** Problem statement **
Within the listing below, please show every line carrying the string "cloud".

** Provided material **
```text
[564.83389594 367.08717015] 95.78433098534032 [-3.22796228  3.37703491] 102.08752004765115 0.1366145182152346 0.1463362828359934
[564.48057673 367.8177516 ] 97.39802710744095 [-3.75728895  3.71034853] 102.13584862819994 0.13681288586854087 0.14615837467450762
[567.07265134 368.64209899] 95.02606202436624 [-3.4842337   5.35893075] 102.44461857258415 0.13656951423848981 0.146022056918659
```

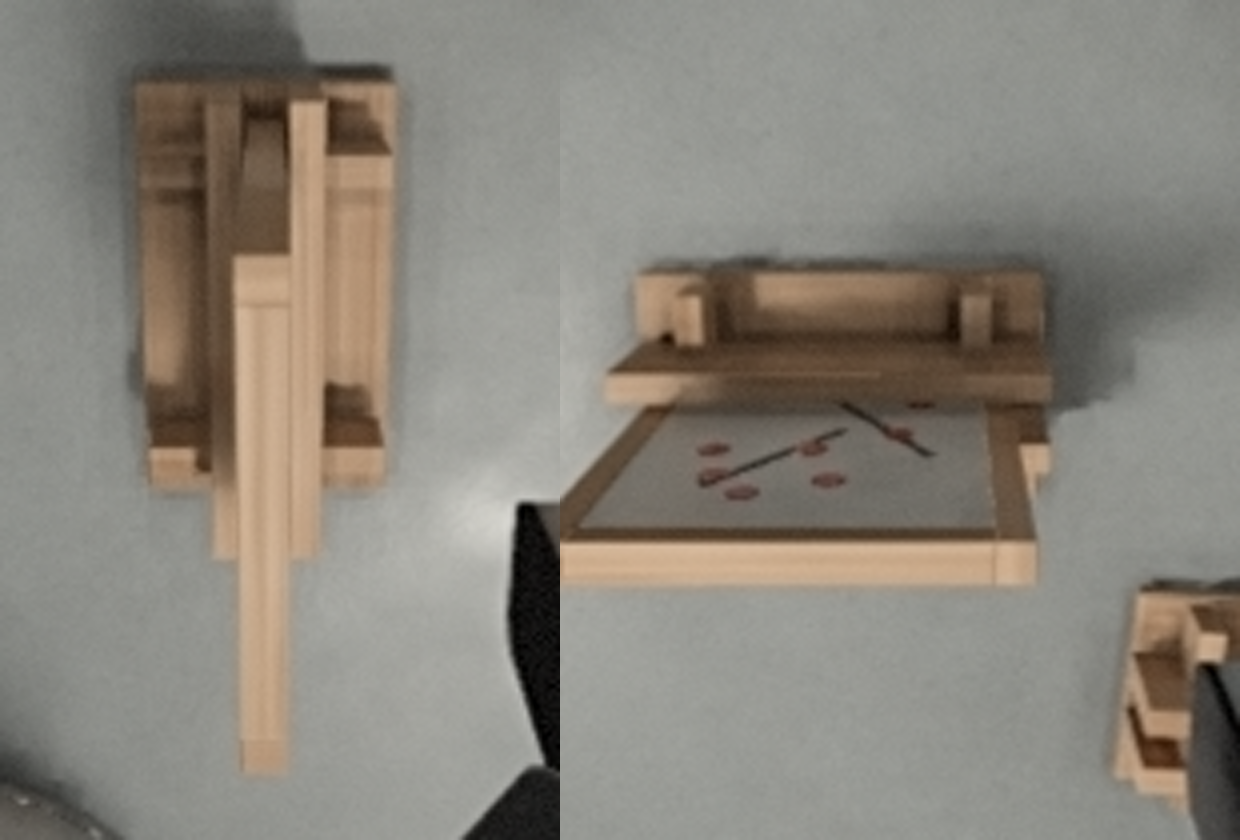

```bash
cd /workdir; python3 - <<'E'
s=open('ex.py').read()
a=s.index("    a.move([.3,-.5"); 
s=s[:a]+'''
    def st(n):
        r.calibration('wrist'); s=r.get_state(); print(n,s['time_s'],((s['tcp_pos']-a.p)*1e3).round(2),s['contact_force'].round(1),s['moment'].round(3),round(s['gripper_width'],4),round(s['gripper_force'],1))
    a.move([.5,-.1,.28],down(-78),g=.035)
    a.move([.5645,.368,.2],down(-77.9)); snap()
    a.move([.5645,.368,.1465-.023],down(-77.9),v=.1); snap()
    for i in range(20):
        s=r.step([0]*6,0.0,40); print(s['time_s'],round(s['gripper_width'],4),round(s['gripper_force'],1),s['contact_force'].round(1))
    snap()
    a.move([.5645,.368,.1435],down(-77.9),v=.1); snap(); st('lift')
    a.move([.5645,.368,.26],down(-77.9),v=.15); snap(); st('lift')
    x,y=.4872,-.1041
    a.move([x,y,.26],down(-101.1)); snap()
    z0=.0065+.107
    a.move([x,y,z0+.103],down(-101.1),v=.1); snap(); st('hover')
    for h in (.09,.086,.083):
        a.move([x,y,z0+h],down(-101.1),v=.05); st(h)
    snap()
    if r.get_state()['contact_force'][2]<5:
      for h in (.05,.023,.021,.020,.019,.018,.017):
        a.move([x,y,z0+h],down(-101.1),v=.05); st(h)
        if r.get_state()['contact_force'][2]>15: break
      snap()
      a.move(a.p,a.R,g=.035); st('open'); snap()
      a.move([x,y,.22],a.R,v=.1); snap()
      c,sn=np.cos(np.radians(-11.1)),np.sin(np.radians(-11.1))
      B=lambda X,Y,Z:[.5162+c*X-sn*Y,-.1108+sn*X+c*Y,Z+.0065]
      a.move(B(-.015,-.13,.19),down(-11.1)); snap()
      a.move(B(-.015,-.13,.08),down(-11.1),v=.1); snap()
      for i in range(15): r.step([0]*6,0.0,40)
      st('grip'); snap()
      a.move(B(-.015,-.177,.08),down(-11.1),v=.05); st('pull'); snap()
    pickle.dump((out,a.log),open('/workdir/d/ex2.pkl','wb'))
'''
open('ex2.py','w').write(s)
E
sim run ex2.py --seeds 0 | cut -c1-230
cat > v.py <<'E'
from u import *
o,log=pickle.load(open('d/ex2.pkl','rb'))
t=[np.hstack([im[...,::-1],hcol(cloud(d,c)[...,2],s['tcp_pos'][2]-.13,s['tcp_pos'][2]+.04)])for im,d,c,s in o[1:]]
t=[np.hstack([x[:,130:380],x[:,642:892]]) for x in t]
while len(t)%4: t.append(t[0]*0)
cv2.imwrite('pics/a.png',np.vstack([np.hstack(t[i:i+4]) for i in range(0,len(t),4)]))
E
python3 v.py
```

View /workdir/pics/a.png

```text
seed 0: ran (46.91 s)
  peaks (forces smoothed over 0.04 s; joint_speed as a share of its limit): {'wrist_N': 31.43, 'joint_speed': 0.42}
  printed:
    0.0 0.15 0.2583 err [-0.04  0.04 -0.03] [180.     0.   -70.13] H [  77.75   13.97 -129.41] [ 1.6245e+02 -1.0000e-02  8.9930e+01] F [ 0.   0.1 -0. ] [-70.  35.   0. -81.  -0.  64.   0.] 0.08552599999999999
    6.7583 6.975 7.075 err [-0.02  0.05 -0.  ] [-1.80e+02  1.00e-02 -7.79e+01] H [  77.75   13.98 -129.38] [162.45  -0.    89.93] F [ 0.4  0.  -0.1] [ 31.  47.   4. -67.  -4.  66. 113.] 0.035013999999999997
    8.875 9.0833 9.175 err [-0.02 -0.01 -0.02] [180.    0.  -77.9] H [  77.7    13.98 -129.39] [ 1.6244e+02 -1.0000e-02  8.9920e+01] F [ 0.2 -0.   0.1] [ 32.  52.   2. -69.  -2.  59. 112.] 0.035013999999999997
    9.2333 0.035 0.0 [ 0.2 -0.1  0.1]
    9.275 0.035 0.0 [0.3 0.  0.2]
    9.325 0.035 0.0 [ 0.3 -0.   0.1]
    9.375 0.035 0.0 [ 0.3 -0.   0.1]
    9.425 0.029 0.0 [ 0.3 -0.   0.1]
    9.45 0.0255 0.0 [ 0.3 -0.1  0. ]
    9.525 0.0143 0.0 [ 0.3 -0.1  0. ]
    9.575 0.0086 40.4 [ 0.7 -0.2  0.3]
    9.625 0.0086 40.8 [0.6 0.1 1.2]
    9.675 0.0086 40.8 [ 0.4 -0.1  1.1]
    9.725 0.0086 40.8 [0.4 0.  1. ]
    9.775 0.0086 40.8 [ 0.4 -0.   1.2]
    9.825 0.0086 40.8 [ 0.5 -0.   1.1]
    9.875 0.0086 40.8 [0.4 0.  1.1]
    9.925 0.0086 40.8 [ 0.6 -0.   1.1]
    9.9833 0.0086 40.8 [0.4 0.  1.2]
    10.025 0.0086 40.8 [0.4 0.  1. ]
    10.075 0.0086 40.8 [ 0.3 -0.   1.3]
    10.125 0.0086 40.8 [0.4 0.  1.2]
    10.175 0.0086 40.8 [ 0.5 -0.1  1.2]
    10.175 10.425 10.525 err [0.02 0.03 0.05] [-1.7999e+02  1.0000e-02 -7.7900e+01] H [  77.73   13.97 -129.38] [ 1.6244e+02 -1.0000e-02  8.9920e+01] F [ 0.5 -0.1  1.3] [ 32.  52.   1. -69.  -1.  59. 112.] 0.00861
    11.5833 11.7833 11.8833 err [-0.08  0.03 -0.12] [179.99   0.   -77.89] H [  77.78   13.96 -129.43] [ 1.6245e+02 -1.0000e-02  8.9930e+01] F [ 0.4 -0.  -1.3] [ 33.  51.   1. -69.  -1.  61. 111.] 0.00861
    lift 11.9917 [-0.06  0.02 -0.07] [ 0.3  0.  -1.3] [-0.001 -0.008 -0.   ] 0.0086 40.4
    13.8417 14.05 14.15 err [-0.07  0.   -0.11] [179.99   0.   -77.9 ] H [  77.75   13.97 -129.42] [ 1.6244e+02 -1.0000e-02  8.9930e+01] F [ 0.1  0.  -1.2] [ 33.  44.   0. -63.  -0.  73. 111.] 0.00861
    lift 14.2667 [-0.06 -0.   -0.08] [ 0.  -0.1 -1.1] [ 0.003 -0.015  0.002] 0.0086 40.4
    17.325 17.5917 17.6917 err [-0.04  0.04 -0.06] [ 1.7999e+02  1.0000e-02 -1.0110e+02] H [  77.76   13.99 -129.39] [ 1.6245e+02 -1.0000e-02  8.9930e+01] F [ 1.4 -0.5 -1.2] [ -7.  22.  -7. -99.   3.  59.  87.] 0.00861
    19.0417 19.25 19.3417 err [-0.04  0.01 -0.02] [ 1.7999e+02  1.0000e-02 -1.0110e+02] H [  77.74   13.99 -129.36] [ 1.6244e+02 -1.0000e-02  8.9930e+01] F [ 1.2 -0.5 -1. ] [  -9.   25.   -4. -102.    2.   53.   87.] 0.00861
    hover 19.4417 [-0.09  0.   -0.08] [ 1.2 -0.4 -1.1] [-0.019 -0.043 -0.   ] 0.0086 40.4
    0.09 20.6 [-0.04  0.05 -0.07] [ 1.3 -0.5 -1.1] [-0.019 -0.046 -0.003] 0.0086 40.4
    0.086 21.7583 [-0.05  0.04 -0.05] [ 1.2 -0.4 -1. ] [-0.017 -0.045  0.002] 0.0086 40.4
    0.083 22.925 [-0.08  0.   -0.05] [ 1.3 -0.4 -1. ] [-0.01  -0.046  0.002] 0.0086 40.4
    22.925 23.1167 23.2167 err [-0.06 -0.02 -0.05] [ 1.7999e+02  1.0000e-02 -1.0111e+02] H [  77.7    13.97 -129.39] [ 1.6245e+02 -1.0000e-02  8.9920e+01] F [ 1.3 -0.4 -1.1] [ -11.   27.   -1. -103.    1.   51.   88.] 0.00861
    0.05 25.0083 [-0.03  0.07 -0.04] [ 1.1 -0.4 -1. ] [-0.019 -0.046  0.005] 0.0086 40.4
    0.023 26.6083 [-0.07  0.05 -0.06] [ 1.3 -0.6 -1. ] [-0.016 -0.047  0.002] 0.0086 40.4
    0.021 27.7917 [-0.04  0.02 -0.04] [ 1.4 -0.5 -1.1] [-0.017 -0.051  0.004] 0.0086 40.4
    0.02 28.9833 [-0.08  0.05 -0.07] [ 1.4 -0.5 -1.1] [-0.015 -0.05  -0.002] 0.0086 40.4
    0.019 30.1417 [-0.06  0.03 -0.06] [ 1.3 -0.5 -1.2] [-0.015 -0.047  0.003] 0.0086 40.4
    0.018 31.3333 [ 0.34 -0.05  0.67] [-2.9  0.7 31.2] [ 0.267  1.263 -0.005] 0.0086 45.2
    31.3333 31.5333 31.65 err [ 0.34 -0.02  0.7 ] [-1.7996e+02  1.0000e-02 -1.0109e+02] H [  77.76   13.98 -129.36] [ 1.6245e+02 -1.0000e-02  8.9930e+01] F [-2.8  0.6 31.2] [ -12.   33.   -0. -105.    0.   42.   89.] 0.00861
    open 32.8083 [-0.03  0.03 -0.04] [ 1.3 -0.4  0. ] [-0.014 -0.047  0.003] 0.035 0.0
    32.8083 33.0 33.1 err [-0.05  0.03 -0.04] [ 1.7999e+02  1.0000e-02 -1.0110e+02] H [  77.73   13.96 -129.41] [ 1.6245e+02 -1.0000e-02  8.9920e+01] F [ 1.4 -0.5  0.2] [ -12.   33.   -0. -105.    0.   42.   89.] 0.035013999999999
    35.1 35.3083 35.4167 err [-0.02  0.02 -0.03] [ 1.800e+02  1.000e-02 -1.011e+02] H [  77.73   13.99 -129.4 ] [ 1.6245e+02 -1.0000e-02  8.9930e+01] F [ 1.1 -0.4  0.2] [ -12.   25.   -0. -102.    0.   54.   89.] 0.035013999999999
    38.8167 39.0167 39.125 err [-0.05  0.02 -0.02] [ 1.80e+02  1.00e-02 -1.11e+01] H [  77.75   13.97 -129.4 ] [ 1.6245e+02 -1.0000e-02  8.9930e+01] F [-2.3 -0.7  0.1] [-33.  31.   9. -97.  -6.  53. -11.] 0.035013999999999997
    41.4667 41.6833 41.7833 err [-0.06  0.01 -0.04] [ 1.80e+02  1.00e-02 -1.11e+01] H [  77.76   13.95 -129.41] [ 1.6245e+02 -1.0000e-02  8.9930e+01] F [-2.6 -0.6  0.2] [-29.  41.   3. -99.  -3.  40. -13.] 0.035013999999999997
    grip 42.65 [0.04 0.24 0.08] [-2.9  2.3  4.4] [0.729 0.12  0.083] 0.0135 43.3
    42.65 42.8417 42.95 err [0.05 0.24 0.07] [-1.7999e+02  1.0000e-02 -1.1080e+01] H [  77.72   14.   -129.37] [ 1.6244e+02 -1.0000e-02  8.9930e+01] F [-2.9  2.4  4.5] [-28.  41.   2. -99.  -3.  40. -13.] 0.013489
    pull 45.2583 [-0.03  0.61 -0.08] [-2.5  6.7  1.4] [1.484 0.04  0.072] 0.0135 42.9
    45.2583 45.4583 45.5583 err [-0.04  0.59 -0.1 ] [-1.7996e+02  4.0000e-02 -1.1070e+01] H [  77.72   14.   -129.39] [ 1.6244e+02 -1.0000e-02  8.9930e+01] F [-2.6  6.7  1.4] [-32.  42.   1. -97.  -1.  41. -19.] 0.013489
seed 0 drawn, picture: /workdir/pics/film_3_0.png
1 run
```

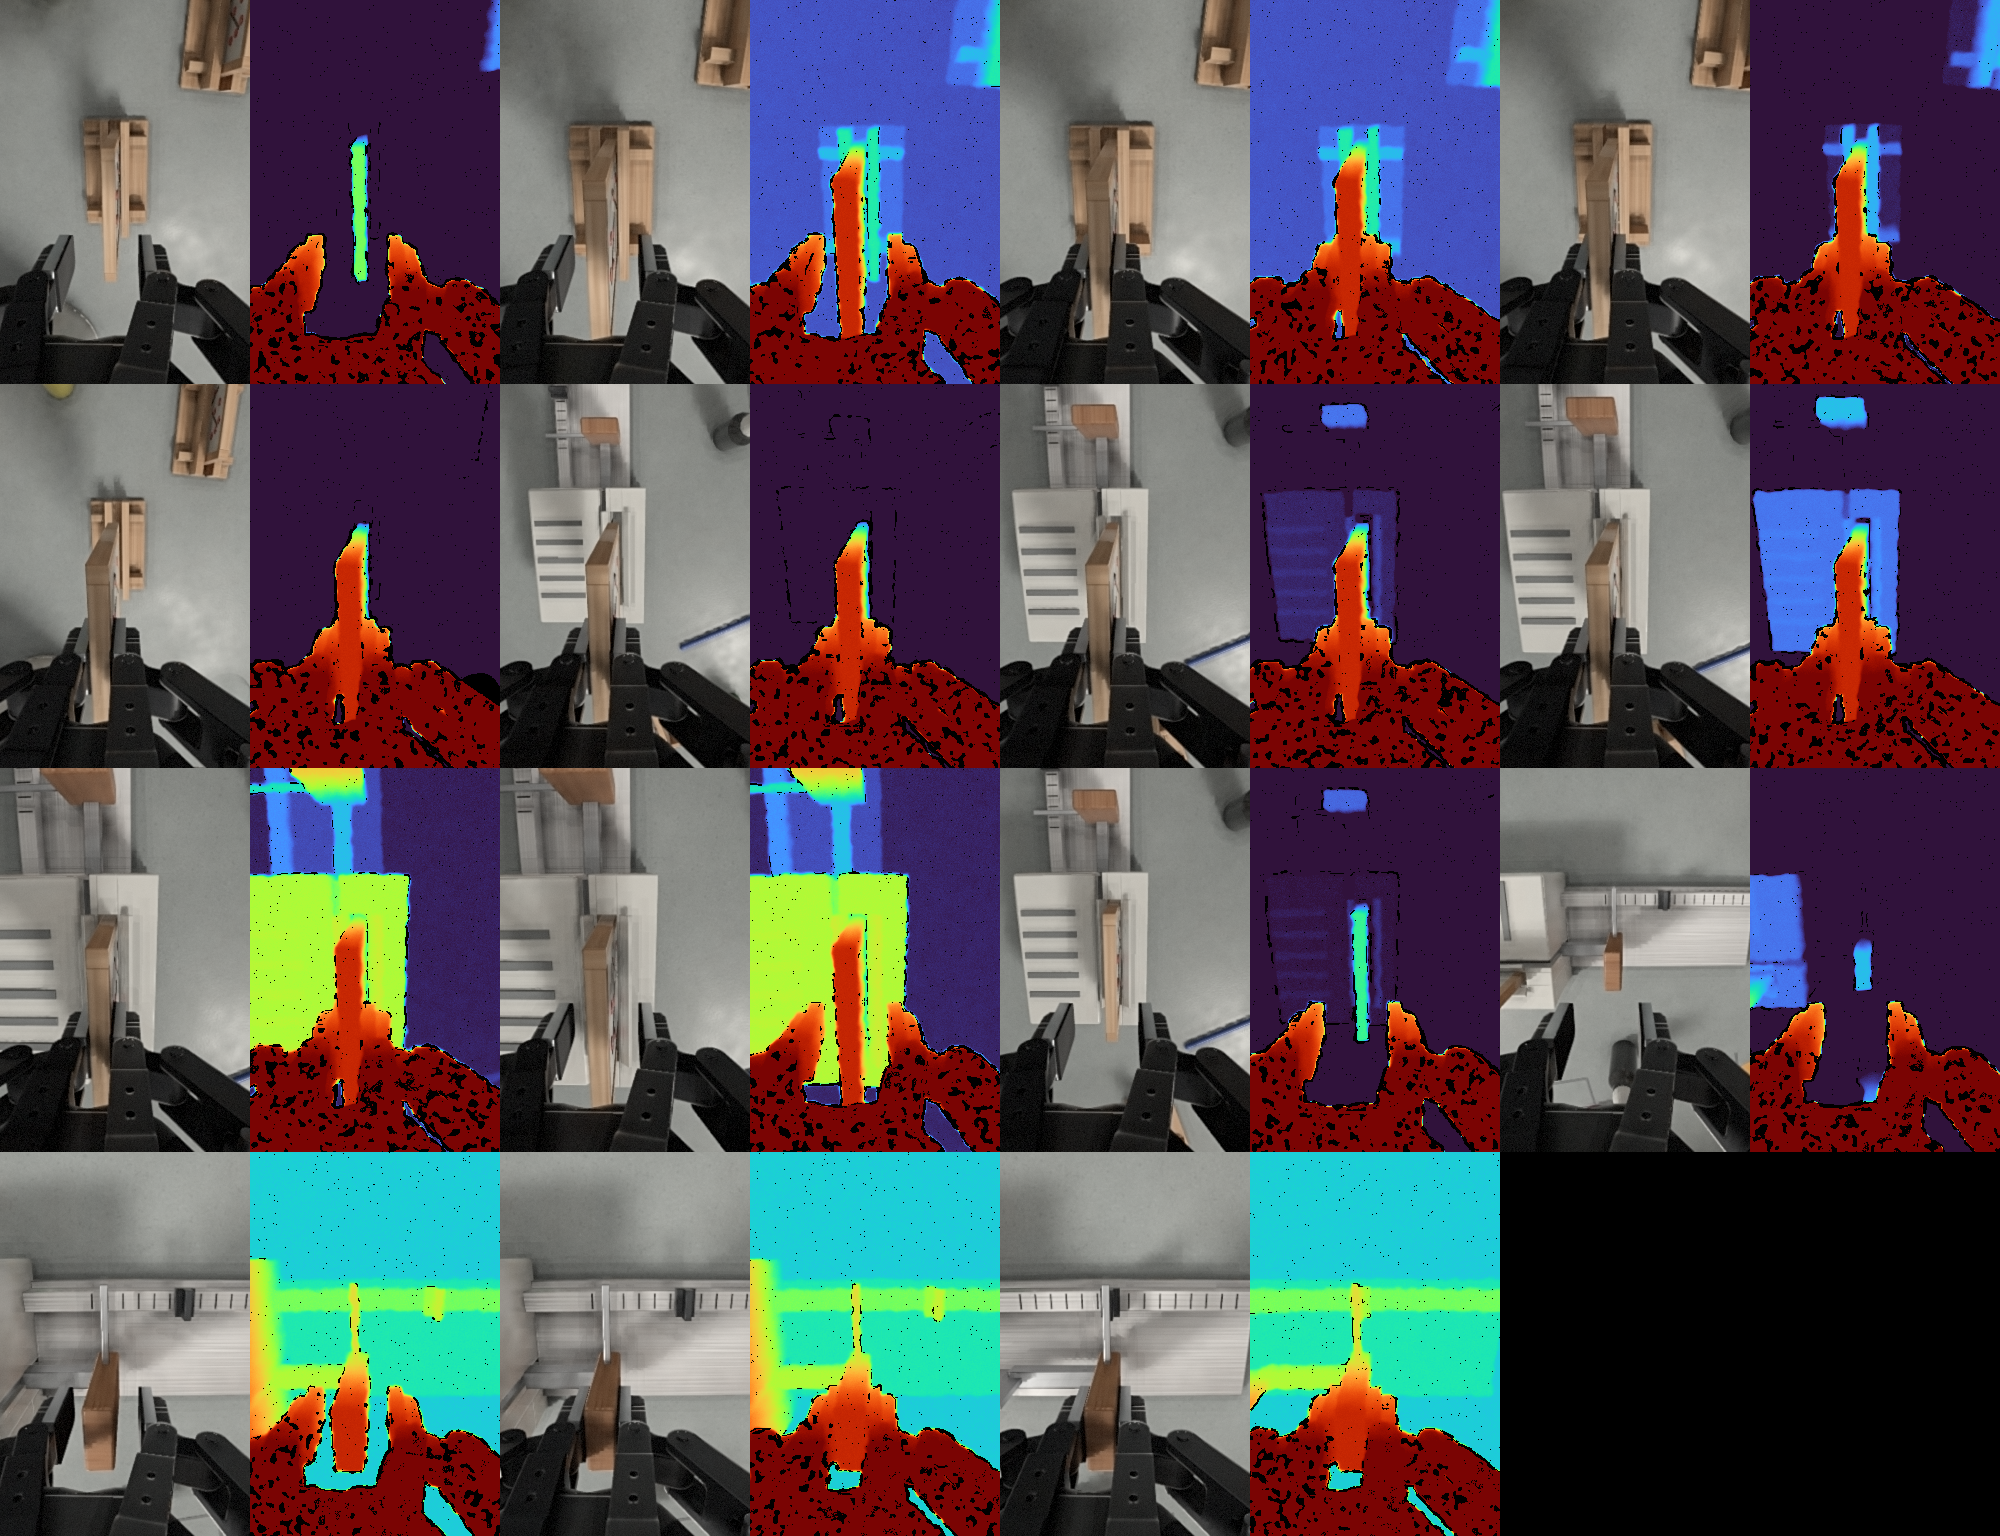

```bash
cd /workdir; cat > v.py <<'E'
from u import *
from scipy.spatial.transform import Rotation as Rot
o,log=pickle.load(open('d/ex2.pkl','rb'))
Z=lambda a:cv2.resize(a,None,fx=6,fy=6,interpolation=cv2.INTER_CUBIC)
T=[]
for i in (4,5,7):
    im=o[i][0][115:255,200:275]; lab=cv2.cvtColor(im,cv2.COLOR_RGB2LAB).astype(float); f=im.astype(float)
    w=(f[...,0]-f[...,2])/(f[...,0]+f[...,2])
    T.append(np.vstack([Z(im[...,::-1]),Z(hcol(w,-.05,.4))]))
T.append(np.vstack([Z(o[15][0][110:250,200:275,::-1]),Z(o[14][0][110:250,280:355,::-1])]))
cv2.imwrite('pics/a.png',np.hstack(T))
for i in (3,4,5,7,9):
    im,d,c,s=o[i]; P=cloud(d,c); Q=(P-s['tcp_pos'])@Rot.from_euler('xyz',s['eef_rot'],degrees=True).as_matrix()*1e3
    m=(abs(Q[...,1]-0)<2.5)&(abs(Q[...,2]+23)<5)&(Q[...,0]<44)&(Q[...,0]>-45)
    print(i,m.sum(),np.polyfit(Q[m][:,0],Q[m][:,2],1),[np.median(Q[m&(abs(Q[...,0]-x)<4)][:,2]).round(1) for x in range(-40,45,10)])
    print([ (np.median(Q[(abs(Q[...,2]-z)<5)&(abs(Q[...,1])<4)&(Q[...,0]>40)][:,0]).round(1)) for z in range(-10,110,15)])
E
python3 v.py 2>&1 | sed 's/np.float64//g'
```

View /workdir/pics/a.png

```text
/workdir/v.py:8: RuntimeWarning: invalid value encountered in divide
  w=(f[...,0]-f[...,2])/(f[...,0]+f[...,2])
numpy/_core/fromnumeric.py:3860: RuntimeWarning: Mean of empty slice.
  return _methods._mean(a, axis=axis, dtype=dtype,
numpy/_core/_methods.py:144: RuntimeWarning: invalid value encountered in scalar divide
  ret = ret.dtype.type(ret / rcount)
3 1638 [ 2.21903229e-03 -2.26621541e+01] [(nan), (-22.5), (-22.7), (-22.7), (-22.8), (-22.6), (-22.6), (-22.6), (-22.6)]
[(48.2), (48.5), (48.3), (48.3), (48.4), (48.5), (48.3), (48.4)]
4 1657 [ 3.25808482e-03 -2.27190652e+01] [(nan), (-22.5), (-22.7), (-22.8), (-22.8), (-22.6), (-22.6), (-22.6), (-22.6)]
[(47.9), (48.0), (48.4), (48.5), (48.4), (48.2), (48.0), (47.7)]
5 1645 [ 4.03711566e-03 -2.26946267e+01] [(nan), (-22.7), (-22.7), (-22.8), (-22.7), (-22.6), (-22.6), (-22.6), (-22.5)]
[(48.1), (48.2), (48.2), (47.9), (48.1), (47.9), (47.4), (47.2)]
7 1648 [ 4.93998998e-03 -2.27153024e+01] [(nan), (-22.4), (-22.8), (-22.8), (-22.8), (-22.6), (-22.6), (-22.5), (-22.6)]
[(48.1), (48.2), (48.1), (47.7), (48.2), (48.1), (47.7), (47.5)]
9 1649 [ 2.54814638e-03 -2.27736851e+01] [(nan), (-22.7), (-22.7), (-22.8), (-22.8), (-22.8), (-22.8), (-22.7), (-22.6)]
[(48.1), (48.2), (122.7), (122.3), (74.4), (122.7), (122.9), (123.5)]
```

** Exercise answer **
t=[np.hstack([im[...,::-1],hcol(cloud(d,c)[...,2],s['tcp_pos'][2]-.13,s['tcp_pos'][2]+.04)])for im,d,c,s in o[1:]]
    im,d,c,s=o[i]; P=cloud(d,c); Q=(P-s['tcp_pos'])@Rot.from_euler('xyz',s['eef_rot'],degrees=True).as_matrix()*1e3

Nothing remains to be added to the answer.